Elle déglutit avec difficulté, cherchant encore son souffle et de quoi assouvir sa soif.
Un cri de triomphe intérieur en effleurant le métal, et elle se sentit son corps se détendre et le brouillard de fatigue se dissiper à mesure que le Graal se rapprochait.
« -Je vois que ça bosse dur encore ! Attention à ne pas tourner de l’œil, le mieux est l’ennemi du bien. »
Les yeux fermés, savourant encore sa gorgée d’eau, elle hocha la tête pour toute réponse, laissant le temps à son cœur de redescendre à un rythme à peu près normal.
Luce croisa enfin le regard de son coach et lui sourit.

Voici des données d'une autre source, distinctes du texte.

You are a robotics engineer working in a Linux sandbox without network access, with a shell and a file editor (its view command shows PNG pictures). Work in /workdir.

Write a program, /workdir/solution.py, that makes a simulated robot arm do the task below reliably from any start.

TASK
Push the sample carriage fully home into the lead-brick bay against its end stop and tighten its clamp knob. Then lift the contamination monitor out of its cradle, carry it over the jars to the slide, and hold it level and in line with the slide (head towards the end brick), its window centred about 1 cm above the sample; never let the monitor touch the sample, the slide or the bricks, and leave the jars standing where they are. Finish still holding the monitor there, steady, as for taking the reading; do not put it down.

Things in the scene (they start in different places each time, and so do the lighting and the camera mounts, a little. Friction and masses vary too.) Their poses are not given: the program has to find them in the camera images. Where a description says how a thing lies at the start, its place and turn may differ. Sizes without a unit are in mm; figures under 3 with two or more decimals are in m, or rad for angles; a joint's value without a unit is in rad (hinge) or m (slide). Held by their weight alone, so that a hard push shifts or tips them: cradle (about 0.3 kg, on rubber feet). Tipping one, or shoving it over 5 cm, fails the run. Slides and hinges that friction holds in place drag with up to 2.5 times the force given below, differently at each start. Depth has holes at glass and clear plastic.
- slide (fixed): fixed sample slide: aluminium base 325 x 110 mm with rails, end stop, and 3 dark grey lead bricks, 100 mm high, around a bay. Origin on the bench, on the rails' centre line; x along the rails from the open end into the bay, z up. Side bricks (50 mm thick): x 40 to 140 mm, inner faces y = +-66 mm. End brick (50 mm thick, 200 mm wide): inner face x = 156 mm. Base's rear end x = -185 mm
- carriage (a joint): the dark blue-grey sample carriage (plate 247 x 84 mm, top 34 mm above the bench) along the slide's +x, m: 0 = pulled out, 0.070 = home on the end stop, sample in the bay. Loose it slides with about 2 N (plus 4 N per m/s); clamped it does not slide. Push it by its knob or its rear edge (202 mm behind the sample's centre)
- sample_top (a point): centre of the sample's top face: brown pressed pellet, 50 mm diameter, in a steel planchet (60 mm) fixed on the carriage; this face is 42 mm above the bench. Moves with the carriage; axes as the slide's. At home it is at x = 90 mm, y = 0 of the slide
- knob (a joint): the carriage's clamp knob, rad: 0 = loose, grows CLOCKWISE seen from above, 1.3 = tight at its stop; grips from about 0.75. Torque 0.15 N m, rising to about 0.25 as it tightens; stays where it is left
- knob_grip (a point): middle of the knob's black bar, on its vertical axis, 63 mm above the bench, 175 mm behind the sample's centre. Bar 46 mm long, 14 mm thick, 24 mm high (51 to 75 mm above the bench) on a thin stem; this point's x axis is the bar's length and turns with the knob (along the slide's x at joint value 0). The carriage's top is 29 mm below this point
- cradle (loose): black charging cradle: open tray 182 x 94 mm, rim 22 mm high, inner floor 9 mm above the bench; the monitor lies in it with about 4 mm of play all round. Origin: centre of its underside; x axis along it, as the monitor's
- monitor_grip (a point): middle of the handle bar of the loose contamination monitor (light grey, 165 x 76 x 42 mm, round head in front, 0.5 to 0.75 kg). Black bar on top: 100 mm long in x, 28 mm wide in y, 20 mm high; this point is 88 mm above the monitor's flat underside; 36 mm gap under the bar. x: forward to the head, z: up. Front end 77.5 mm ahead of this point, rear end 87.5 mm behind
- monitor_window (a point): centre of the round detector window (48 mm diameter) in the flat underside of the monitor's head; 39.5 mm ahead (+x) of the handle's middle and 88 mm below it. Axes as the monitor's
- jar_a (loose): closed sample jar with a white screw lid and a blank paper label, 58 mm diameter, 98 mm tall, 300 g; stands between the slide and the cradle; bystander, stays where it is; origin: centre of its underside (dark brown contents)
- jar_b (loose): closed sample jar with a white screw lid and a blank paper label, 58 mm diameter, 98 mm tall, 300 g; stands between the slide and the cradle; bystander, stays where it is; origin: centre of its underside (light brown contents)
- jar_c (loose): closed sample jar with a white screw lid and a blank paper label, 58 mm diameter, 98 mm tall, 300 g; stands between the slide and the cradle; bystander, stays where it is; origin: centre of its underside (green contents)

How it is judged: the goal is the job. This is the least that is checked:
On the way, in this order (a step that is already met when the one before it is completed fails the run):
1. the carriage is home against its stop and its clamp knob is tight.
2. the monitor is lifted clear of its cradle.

« - T’inquiètes, ça sera tout pour aujourd’hui… Je commence à cerner ma limite ! », répondit-elle avec un clin d’œil complice.
L’entraîneur, un homme d’une quarantaine d’année aux cheveux noirs piquetés de blanc, lui tendit une main qu’elle saisit, le visage rieur.
« - Tu nous en auras fait voir, à ton arrivée… Une vraie gamine impatiente de courir avant de savoir marcher ! »
Elle rougit aux souvenirs des nombreuses fois où elle s’était poussée au bout du bout au point d’en tomber d’épuisement et de faire venir les pompiers à la salle d’entraînement un jour où sa frustration envers elle-même avait crevé le plafond, oubliant d’en écouter son corps.
Devenir plus forte, devenir plus forte, devenir plus forte.
L’état d’esprit qu’elle avait eu durant cette session était marqué au fer rouge dans son âme : c’était probablement le moment où elle avait touché le fond. Juste après l’agression, elle avait mis sous le tapis la peur et pris les choses en mains : retourner à une vie quasiment normale le plus vite possible, s’inscrire à des cours d’auto-défense et passer des heures sur Internet pour essayer de trouver de quoi étayer ses hypothèses.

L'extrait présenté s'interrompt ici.